Eisenbahn-​Parade im Remstal

Schwäbisch Gmünd

Rems-Zeitung

Eisenbahnbegeisterung pur am Donnerstag entlang der Remsbahn, auch im Neckartal und dann im weiten Bogen durchs Filstal nach Göppingen: Die Überführungsreise des Bayerischen Eisenbahnmuseums lockte Hunderte an den interregionalen Schienenstrang.

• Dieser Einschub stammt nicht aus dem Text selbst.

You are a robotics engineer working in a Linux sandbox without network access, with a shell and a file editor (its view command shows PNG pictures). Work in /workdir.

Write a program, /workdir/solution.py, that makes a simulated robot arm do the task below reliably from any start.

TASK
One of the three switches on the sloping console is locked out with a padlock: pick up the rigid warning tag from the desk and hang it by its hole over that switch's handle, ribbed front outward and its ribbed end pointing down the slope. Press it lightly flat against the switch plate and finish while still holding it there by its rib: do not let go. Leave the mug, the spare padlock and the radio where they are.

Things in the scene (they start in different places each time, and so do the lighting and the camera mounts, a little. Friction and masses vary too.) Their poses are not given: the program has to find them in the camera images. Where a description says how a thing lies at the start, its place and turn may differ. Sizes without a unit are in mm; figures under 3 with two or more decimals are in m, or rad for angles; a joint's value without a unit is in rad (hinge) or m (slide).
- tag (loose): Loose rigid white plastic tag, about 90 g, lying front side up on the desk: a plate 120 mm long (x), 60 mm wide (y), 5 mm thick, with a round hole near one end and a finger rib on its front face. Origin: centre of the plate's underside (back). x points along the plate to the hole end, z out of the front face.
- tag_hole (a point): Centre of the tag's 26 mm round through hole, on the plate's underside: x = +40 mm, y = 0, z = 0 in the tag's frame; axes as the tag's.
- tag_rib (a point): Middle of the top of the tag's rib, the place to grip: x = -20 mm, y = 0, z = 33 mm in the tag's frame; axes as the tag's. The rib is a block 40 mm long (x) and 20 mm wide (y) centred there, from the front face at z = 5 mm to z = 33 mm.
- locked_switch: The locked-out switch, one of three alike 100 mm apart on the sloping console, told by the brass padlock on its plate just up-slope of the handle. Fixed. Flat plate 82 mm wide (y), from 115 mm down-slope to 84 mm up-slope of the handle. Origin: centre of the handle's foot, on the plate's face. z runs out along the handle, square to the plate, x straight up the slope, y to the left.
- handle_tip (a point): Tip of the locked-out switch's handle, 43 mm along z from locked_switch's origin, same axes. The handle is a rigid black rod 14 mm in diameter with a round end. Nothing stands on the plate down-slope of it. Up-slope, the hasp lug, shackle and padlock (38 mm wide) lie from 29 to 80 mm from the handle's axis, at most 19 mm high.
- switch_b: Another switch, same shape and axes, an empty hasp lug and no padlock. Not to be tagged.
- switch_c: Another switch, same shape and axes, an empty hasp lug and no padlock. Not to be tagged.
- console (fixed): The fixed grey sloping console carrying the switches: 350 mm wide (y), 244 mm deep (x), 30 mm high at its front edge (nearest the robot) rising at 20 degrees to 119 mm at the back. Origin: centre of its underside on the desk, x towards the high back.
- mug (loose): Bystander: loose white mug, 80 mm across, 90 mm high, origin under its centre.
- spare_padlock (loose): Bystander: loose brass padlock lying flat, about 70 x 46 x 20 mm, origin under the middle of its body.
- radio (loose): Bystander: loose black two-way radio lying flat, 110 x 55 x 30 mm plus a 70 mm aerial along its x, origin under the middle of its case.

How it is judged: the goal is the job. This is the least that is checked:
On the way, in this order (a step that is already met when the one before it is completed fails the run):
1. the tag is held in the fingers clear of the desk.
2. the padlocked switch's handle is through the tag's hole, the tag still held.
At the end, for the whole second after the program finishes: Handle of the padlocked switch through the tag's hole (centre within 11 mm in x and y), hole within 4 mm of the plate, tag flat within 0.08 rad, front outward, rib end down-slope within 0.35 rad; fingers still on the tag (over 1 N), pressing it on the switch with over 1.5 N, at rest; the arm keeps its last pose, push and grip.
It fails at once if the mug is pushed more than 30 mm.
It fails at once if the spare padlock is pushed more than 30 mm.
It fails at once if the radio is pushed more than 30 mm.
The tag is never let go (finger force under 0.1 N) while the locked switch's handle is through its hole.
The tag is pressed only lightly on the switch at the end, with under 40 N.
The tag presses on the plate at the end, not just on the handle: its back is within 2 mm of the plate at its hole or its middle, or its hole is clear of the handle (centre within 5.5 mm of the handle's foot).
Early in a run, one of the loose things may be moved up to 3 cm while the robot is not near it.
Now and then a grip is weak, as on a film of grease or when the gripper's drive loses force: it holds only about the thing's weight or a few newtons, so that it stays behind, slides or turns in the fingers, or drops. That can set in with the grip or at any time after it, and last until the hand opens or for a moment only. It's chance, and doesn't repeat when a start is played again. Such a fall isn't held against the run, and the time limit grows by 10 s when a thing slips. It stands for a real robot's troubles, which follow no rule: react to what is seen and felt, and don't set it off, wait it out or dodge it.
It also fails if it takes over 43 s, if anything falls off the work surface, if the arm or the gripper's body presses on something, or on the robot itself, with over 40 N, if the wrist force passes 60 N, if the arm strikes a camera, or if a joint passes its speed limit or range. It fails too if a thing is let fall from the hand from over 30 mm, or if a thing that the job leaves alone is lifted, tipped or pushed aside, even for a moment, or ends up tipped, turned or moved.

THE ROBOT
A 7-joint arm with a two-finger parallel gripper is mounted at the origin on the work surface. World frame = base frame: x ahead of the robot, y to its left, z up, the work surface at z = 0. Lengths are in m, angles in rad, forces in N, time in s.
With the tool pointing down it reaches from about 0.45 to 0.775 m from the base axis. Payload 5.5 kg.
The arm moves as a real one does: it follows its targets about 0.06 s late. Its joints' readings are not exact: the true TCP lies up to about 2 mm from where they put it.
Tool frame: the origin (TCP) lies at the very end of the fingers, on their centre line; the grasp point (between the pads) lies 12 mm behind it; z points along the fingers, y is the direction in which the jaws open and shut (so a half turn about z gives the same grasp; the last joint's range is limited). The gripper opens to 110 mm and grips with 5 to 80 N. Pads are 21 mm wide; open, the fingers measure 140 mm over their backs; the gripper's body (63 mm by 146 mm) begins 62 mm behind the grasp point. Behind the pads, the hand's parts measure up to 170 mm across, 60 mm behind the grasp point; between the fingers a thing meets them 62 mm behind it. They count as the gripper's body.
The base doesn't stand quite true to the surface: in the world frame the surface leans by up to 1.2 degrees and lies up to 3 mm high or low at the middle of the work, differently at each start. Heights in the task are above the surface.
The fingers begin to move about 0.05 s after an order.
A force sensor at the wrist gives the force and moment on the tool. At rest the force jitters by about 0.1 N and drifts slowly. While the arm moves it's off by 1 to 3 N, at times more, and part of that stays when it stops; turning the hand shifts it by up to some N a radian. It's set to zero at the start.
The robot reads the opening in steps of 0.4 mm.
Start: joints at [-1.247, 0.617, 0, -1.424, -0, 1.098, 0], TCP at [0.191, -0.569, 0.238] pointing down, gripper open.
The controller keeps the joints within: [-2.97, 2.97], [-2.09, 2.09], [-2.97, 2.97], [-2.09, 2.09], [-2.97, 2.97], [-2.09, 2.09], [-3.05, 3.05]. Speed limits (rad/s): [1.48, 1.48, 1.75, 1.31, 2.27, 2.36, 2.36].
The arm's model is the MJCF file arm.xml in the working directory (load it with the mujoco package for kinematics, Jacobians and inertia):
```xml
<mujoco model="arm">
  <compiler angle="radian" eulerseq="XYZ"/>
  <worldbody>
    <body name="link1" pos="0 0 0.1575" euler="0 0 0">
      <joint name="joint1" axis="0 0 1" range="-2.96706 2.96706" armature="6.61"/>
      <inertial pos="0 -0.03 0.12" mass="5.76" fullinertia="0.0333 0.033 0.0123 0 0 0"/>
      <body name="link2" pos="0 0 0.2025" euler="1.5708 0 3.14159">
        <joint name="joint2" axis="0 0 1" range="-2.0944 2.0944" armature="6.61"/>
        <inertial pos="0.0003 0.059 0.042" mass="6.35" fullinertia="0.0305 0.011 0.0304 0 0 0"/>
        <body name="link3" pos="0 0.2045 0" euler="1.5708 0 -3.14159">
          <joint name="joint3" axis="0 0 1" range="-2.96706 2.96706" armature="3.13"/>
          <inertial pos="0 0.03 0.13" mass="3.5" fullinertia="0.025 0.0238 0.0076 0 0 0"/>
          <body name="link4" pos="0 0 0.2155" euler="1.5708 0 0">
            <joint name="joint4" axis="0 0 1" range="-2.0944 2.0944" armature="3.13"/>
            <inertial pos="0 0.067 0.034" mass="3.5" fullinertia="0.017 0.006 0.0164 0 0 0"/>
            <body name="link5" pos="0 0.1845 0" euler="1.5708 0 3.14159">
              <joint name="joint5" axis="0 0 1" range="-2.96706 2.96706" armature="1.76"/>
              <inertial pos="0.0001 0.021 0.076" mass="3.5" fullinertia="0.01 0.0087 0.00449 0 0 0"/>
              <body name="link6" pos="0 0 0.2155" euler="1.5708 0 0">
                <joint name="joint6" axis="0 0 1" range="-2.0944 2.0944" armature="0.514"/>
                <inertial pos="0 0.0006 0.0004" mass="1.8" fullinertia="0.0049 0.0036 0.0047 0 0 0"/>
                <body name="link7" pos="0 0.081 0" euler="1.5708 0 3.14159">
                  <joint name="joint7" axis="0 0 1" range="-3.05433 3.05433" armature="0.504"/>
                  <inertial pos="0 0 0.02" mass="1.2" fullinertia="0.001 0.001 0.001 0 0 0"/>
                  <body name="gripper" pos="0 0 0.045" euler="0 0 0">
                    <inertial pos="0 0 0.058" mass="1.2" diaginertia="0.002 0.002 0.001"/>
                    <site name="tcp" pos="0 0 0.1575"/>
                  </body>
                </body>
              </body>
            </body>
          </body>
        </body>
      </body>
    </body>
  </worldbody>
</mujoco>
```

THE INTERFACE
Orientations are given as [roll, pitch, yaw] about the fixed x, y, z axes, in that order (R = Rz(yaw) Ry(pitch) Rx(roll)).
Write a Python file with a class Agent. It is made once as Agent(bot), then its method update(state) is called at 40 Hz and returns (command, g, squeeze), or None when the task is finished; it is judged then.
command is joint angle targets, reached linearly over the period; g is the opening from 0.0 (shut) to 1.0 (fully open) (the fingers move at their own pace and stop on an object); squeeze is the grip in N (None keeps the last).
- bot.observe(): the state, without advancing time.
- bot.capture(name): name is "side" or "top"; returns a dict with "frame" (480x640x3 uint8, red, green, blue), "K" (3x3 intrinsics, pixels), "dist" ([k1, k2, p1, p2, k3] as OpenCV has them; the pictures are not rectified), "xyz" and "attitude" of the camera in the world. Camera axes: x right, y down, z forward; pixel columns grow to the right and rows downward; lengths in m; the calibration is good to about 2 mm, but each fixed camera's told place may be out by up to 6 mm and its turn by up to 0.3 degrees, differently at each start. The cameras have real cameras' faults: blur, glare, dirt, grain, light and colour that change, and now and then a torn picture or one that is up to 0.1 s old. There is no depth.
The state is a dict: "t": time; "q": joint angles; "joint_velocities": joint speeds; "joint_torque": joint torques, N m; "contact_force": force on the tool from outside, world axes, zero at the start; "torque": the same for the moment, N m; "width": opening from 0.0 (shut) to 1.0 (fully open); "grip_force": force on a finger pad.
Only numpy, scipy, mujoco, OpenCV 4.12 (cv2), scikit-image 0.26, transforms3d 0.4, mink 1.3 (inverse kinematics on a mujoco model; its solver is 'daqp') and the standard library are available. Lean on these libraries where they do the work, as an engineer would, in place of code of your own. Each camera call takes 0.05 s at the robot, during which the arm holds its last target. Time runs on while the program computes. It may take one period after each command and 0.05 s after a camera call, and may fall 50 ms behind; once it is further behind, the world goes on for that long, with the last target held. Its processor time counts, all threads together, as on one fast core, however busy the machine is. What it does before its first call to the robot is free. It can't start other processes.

Donnerstag, 15. September 2011
Rems-Zeitung, Redaktion
118 Sekunden Lesedauer


Was für ein toller Anblick, so richtig passend auch zum diesjährigen 150-​jährigen Jubiläum der Remsbahnstrecke! Geschätzte 70 Jahre Lokomotiven– und Waggontechnik zogen da wie bei einer Parade an den vielen Wartenden vorbei. Viele Kameras klickten, wurden auf automatische Serienaufnahme gestellt, um möglichst viele Augenblicke des Eisenbahn-​Defilees zu dokumentieren. Viele bedauerten die etwas einstündige Verspätung, doch die eingefleischten Eisenbahnfans wissen, dass zur „Fotojagd“ auf seltene Dampf-​, Diesel– und Elektrorösser halt auch Geduld und auch Enttäuschungen gehören. Es war auch gewiss nicht einfach, diesen außergewöhnlichen, 536 Meter langen Sonderzug mit einem Gesamtgewicht von rund 1500 Tonnen zusammenzustellen, der dann so gegen 13.30 Uhr in Nördlingen zu den Märklin-​Tagen mit der IMA (Internationale Modellbahnausstellung) nach Göppingen auf die Reise ging. Richtig gut war der Service für die wartenden Eisenbahnfans am Gmünder Bahnhof, weil via Lautsprecherdurchsagen vom Stellwerk herab über Verspätungen und Eintreffzeiten informiert wurde.“ Wieso soll’s bei der alten Dampfeisenbahn ja auch besser sein wie beim ICE der heutigen Bahn“, schmunzelte da ein Zaungast. Im ganzen Remstal waren Brücken und Böschungen erwartungsvoll besetzt. So richtig begeisterte Eisenbahnfans hatten sich sogar einen halben Tag frei genommen, um diesen Zug in vollen Zügen zu bewundern. Die leise Hoffnung galt der Möglichkeit, dass wegen eines schnelleren IR oder IC der Nostalgie-​Sonderzug zwecks Überholmanöver aufs Seitengleis zu einem kurzen Zwischenhalt im Gmünder Bahnhof gelenkt werden könnte. Daraus wurde leider nichts.
„Er kommt!“ so waren die ersten Begeisterungsrufe zu hören. Denn hellauf strahlende Kenner der Materie erkannten an der Zugspitze sofort eine Elektrolok der Baureihe E 94. Hierbei handelt es sich um das so genannte „Deutsche Krokodil“. So wird liebevoll die schwere Güterzuglokomotive genannt, die ab 1940 viele Jahrtzehnte das Arbeitstier der Bahn war, um insbesondere extreme Steigung wie z.B. an der Geislinger Steige zu bewältigen. Gleich hinter ihr eine weitere Generation, die Baureihe E 103, mit der ab etwa 1968 so legendäre Expresszüge wie der „Rheingold“ unterwegs war. Dann der wahre Augen– und auch Nasenschmaus: Sechs unter Feuer stehende große Dampflokomotiven mit ihren fast bis zum Überlaufen bekohlten Tendern. Winken und Jubelrufe begleiteten den vorbeisausenden Zug, dem am Ende doch tatsächlich auch noch eine Diesellok V 100 plus Schienenbus hinterherschwänzelte, also jene Maschinen, die auf der einstigen Hohenstaufen-​Panoramabahn Gmünd-​Göppingen („Klepperle“) im Einsatz waren. Im Sonderzug auch zu sehen: Etliche historische Waggons. Auch für die Mitarbeiter im Stellwerk am Gmünder Bahnhof war der Anblick ein beglückendes Gefühl. Aufgrund einer Sperrung der Ulmer Strecke waren kurz zuvor auch ICE und sogar der TGV Paris-​München übers Remstal umgeleitet worden. Da war also innerhalb von 24 Stunden fast die komplette Eisenbahnhistorie durch Gmünd gerattert. Mancher Eisenbahnfan hätte da am liebsten die Notbremse gezogen, um die einstige Gmünder Bahnhofsherrlichkeit wieder herzustellen.